C06B45/12; C06B45/00; C06B45/00; C06D5/06

102/290, 102/289, 102/291

Nelson, Peter A.

Madson & Metcalf
Lyons, Ronald L.

We claim:

1. An interpenetrating network combination of ultraviolet and thermally curable rocket motor liner formulation comprising at least one ultraviolet curable polymer, at least one thermally curable polymer and at least one curing agent.

2. The formulation of claim 1 wherein said formulation also contains a solid filler and an ultraviolet reactive diluent.

3. The formulation of claim 2 wherein said filler is present in an amount of between about 0 and about 50% by weight, said ultraviolet curable polymer is present in an amount of between about 4 and about 80% by weight, said ultraviolet reactive diluent is present in an amount of between about 0 and about 30% by weight said thermally curable polymer is present in an amount of between about 2 and about 30% by weight and said curing agent is present in an effective amount.

4. The formulation of claim 3 wherein said filler is selected from the group consisting of silica, calcium carbonate and dicyandiamide, said ultraviolet curable polymer is selected from the group consisting of a saturated hydrocarbon diacrylate and acrylated polybutadiene or both, said thermally curable polymer is a polybutadiene, said ultraviolet reactive diluent is isooctyl acrylate, said curing agent is dimer diisocyanate and used with the free-radical photoinitiator, hydroxy isobutyrophenone.

5. The formulation of claim 4 wherein said dicyandiamide is present in an amount of about 24% by weight, said saturated hydrocarbon diacrylate is present in an amount of about 18.5% by weight, said acrylated polybutadiene is present in an amount of about 18.5% by weight, said isooctyl acrylate is present in an amount of about 18.5% by weight, said dimer diisocyanate is present in an amount of about 3.7% by weight and said hydroxy isobutyrophenone is present in an amount of about 0.8% by weight.

6. The method of lining a rocket motor casing intended to contain a propellant having a binder comprising coating said rocket motor casing with the formulation of any one of claims 1 to 5, precuring said ultraviolet curable polymer, casting said propellant in said casing and co-currently curing said thermally curable polymer and said propellant.

7. The method of claim 6 wherein said propellant binder is polybutadiene.

8. The method of claim 7 wherein said propellant binder is hydroxyl terminated polybutadiene.

BACKGROUND OF THE INVENTION

This invention relates to an interpenetrating network combination of ultraviolet and thermally cured rocket motor liner composition and method.

The following patents are directed to rocket motor liners: U.S. Pat.
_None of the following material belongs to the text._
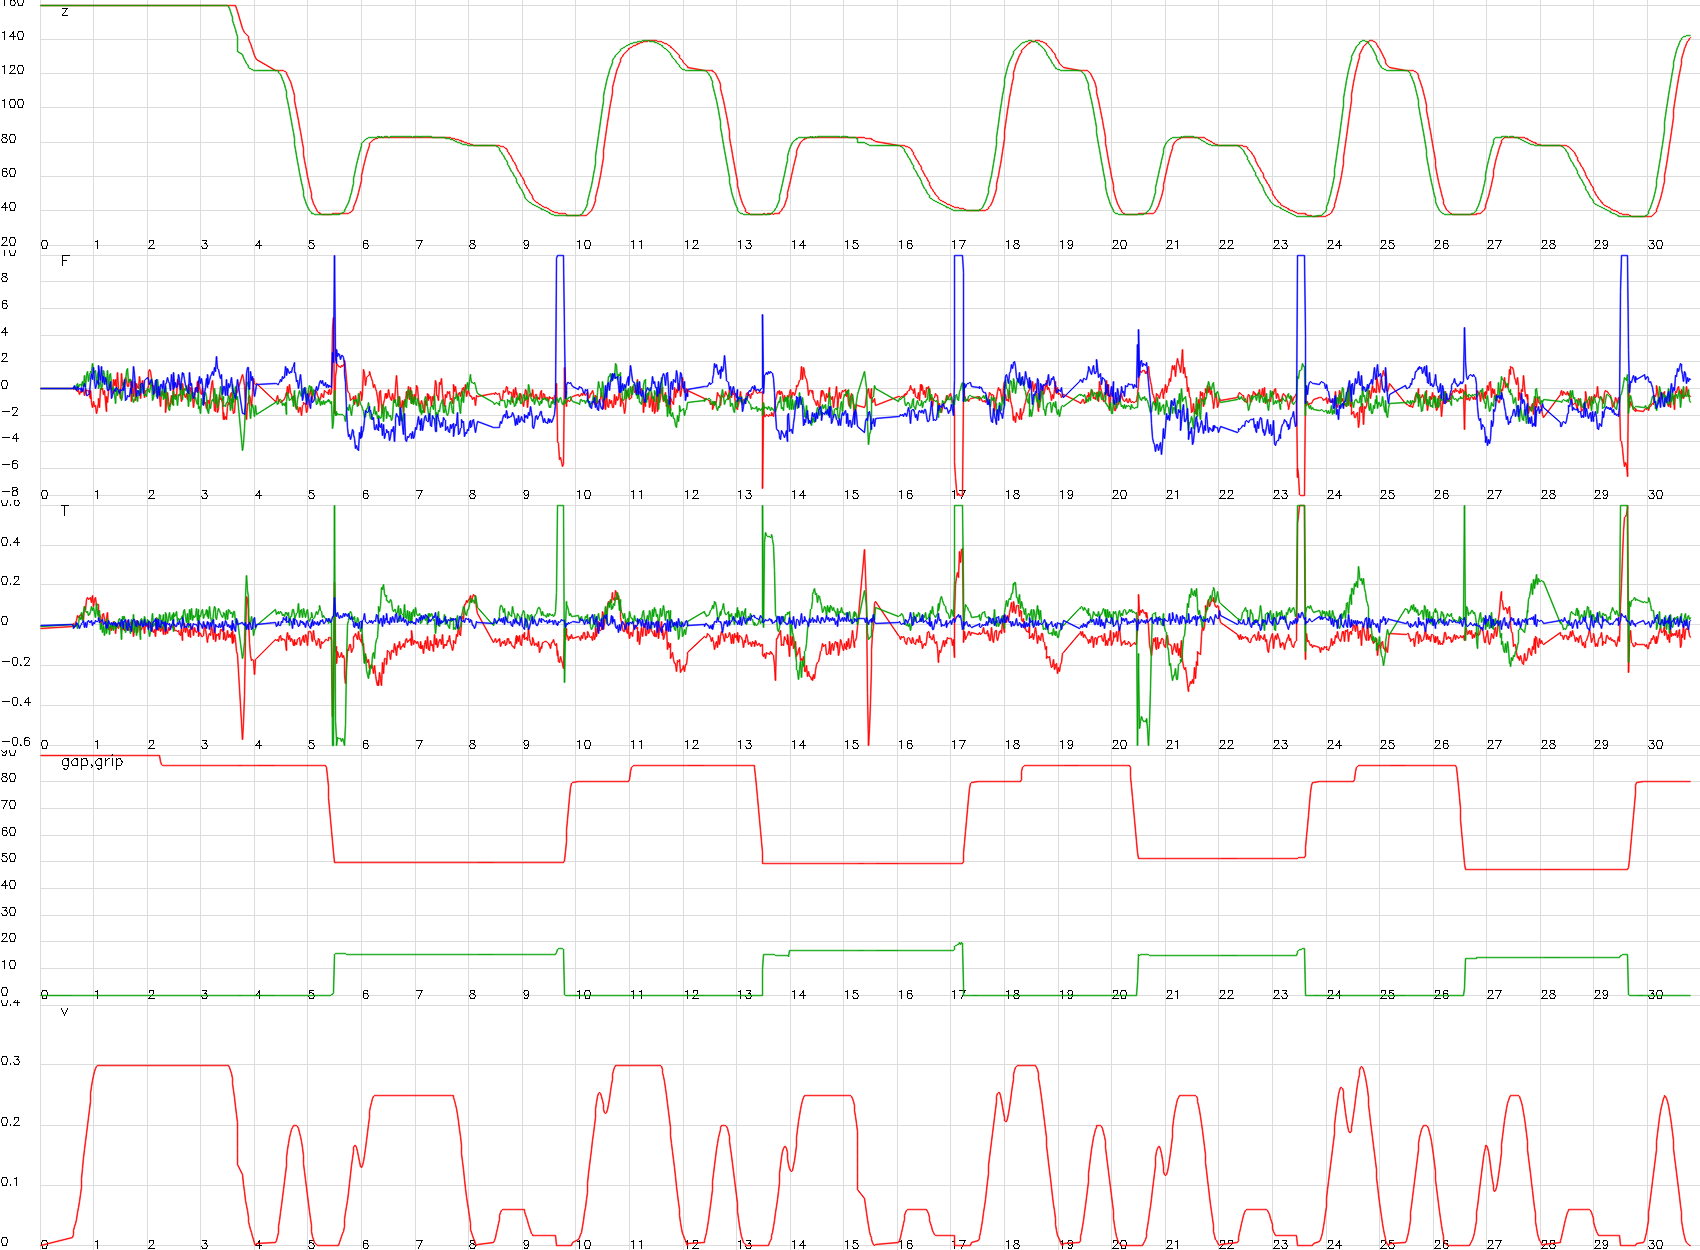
Nos. 5,031,539, 4,803,019, 4,736,684 and 4,663,196 all of which are hereby incorporated by reference, in toto. All are useful background information.

SUMMARY OF THE INVENTION

This invention is an interpenetrating network combination of ultraviolet and thermally curable rocket motor liner formulations comprising an optional solid filler, at least one ultraviolet curable polymer, an optional ultraviolet reactive diluent, at least one thermally curable polymer and at least one curing agent. Preferably the filler is present in an amount of between about 0 and about 50% by weight, the ultraviolet curable polymer is present in an amount of between about 4 and about 80% by weight, the ultraviolet reactive diluent is present in an amount of between about 0 and about 30% by weight, the thermally curable polymer is present in an amount of between about 2 and about 30% by weight and the curing agent is present in an effective amount. The preferable filler does not absorb ultra-violet radiations, and can be selected for silica, calcium carbonate and dicyandiamide. The preferred ultraviolet curable polymer is selected from the group consisting of a saturated hydrocarbon diacrylate and an acrylated polybutadiene or both. The ultraviolent reactive diluent is preferably isooctyl acrylate. The preferred thermally curable polymer is a polybutadiene prepolymer. The preferred curing agent is a of dimer diisocyanate. It is also preferred to use a free-radical photoinitiator, such as hydroxy isobutyrophenone. An even more preferred formulation of this invention contains dicyandiamide in an amount of about 24% by weight, saturated hydrocarbon diacrylate in an amount of about 18.5% by weight, acrylated polybutadiene in an amount of about 18.5% by weight, isooctyl acrylate diluent in an amount of about 18.5% by weight, the dimer diisocyanate in an amount of about 3.7% by weight and the hydroxy isobutyrophenone present in an amount of about 0.8% by weight.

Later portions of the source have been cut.